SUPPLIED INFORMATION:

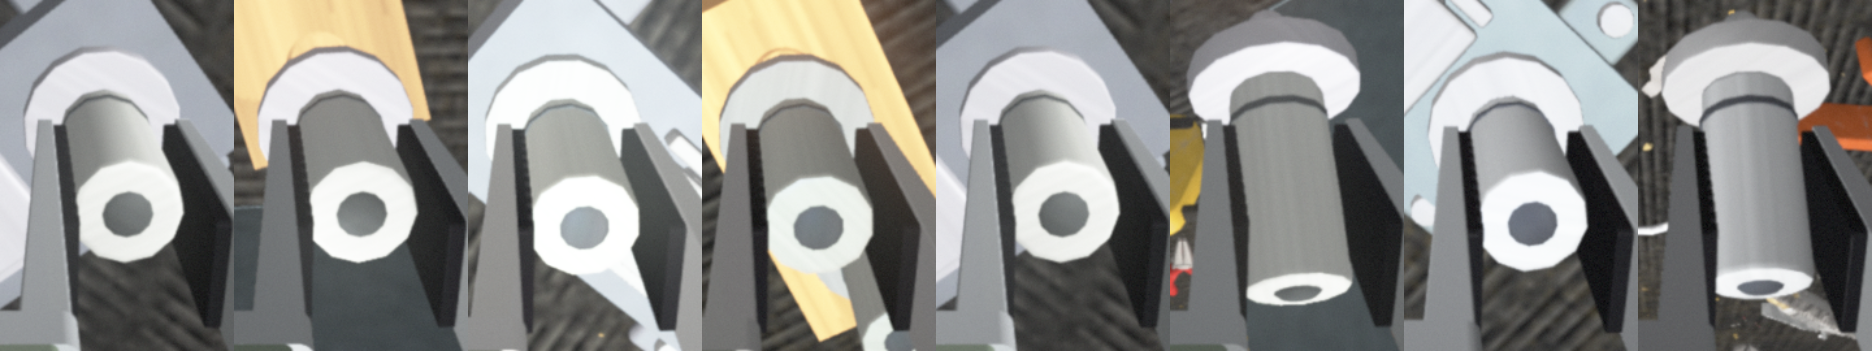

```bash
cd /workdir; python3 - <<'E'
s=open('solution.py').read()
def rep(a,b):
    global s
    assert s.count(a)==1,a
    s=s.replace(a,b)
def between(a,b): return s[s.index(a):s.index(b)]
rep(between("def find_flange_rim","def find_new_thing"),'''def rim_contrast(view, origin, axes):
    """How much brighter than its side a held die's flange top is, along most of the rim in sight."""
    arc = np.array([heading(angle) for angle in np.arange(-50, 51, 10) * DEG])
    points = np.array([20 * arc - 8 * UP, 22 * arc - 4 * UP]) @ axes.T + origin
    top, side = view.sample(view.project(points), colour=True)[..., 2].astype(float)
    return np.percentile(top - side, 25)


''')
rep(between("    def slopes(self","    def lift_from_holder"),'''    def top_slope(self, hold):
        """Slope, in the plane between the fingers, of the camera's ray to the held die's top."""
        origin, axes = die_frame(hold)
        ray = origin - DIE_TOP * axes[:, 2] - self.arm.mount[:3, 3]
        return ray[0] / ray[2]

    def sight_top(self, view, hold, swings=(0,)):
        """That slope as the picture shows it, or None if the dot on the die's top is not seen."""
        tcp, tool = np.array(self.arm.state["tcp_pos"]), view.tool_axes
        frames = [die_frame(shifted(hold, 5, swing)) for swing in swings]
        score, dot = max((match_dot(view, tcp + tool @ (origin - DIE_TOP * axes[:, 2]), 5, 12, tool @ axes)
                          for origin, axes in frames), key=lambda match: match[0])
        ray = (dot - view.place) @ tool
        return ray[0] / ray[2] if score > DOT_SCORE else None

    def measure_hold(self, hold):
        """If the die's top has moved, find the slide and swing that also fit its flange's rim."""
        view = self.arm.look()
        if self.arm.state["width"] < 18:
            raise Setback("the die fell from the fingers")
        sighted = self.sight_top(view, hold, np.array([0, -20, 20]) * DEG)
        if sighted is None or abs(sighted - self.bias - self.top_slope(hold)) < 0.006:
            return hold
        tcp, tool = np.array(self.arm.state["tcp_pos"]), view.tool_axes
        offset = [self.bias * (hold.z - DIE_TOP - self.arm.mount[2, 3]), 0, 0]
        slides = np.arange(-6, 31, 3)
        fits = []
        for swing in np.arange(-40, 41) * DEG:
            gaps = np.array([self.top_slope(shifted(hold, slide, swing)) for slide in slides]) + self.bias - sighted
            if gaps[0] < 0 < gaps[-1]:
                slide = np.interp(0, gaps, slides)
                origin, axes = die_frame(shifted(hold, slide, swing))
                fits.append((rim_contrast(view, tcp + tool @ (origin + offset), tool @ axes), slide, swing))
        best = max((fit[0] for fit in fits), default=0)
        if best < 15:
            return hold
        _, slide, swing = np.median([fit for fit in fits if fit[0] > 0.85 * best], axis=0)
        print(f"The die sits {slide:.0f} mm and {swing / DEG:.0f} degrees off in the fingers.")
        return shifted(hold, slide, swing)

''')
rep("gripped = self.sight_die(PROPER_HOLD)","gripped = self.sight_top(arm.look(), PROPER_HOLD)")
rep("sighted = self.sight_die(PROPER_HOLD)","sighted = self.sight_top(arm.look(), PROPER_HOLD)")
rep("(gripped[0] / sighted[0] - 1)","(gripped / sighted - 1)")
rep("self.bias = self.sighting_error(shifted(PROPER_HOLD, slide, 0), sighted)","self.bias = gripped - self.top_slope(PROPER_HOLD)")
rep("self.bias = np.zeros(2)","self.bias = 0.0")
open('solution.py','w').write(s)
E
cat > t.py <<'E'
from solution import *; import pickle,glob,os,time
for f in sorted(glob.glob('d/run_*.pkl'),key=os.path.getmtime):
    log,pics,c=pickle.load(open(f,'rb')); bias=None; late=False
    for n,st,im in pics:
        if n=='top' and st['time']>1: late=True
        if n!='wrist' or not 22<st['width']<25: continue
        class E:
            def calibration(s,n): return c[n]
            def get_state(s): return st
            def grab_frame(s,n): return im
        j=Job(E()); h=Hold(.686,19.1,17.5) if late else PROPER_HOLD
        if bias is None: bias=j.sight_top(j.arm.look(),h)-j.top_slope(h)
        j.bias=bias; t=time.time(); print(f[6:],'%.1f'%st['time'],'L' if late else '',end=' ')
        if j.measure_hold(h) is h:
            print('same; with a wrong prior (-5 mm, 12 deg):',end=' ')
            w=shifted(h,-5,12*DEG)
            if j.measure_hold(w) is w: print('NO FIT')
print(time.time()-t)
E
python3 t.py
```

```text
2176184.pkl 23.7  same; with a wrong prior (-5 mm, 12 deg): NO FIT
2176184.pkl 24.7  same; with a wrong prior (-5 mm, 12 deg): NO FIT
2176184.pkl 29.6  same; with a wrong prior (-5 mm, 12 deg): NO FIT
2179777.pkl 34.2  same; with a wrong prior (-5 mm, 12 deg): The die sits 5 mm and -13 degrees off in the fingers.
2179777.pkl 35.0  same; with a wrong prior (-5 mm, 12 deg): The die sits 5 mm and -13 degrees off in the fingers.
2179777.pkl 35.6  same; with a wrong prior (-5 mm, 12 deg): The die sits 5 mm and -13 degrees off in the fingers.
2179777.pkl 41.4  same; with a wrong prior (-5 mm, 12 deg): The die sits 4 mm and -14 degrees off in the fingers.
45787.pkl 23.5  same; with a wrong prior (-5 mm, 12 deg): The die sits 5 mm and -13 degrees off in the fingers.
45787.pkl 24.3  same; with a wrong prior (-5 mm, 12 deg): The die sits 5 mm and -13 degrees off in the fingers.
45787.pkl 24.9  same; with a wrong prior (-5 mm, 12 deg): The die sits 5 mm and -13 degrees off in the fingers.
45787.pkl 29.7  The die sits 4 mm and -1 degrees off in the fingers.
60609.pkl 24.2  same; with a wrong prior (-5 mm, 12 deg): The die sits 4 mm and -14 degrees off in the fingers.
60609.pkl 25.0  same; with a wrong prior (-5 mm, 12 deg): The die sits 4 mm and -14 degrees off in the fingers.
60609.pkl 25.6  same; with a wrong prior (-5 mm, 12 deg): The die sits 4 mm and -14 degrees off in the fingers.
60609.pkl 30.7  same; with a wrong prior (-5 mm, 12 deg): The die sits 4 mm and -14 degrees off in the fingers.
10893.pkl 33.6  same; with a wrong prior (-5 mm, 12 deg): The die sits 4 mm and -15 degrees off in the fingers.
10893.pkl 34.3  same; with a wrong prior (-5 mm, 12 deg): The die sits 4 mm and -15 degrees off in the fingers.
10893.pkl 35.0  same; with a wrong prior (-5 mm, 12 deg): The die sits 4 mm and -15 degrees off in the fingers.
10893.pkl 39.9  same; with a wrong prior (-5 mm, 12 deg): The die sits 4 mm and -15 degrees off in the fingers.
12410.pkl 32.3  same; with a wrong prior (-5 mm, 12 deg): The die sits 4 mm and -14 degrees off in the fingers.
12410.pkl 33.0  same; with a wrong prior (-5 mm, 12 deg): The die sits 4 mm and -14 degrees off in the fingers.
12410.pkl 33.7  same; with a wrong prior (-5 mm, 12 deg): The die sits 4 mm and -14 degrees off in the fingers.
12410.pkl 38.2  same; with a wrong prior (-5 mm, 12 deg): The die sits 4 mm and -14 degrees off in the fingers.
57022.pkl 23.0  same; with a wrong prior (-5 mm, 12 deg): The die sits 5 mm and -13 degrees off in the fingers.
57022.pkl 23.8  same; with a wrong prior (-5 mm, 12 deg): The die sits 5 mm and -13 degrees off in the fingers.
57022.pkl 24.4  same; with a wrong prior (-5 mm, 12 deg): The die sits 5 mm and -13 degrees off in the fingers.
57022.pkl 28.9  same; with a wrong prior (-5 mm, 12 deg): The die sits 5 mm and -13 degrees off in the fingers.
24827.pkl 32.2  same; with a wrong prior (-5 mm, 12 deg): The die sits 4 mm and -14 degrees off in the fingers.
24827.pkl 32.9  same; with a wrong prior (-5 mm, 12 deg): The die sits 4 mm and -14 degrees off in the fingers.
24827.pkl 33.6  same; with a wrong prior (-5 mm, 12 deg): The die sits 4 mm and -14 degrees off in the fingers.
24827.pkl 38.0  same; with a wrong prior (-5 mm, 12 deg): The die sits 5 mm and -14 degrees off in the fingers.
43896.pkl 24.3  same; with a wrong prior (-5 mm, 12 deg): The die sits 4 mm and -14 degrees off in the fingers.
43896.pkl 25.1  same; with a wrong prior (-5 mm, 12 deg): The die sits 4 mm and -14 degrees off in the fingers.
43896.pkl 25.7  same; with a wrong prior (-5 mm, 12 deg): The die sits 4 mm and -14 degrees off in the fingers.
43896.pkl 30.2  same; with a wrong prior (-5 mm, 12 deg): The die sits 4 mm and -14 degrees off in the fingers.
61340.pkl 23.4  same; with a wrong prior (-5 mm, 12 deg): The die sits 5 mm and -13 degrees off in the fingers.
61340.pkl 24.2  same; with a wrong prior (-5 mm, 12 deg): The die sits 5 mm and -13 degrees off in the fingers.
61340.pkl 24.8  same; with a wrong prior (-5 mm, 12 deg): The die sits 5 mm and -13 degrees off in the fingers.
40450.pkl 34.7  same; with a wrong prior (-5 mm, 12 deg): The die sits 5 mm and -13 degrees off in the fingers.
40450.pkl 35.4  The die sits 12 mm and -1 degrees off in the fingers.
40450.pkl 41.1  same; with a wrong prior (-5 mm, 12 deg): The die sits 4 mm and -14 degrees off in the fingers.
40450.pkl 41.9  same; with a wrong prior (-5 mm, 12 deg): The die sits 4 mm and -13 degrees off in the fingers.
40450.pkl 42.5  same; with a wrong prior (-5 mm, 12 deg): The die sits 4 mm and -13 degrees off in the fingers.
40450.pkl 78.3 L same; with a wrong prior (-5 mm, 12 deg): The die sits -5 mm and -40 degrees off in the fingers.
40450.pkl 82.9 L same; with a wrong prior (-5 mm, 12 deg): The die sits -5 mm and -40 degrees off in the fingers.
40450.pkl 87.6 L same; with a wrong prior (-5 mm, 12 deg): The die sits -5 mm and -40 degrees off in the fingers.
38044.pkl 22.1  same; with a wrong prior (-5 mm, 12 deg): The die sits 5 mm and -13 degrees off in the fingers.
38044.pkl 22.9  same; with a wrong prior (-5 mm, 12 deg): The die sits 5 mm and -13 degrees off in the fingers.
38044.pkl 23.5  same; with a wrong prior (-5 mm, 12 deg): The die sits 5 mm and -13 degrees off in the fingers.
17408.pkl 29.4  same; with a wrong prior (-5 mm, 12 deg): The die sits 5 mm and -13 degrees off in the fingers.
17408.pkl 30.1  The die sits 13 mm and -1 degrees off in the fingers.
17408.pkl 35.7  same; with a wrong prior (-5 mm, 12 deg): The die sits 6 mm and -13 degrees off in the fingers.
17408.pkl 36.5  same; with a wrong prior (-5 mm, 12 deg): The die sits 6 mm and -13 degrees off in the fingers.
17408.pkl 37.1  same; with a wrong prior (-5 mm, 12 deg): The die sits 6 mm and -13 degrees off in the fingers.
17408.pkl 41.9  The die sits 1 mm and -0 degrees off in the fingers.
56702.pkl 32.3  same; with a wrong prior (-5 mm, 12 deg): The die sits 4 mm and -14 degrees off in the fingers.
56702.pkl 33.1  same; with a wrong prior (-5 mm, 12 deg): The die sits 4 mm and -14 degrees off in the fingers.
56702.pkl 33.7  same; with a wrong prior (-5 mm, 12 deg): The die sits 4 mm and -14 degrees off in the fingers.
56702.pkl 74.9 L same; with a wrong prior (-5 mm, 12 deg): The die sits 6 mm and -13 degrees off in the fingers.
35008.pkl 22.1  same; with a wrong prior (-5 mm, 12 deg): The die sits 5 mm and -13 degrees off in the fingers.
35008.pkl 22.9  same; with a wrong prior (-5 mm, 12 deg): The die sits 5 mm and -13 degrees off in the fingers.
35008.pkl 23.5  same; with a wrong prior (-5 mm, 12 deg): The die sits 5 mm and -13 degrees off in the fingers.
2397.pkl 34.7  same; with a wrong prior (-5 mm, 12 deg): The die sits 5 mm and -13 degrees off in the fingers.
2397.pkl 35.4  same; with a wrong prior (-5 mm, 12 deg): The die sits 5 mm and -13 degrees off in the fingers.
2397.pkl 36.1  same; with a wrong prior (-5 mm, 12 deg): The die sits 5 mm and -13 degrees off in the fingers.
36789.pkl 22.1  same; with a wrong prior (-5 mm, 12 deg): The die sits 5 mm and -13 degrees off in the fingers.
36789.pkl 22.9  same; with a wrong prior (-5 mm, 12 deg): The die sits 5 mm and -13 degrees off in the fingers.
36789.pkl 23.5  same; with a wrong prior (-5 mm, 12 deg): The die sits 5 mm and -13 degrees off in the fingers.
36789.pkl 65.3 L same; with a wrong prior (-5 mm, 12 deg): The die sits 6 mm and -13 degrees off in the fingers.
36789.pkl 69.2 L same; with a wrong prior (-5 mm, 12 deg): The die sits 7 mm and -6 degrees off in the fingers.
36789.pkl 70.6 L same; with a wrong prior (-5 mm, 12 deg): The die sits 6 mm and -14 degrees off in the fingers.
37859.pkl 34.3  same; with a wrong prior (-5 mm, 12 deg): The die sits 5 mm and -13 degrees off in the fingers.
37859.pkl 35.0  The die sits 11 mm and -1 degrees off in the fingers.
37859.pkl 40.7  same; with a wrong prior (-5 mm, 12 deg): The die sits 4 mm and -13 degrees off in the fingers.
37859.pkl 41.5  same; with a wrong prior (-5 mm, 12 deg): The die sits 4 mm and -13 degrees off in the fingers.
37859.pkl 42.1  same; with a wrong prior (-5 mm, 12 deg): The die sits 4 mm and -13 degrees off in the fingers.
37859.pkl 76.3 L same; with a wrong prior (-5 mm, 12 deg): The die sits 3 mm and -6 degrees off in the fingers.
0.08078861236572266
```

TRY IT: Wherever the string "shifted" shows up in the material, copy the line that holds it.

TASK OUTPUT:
        frames = [die_frame(shifted(hold, 5, swing)) for swing in swings]
            gaps = np.array([self.top_slope(shifted(hold, slide, swing)) for slide in slides]) + self.bias - sighted
                origin, axes = die_frame(shifted(hold, slide, swing))
        return shifted(hold, slide, swing)
rep("self.bias = self.sighting_error(shifted(PROPER_HOLD, slide, 0), sighted)","self.bias = gripped - self.top_slope(PROPER_HOLD)")
            w=shifted(h,-5,12*DEG)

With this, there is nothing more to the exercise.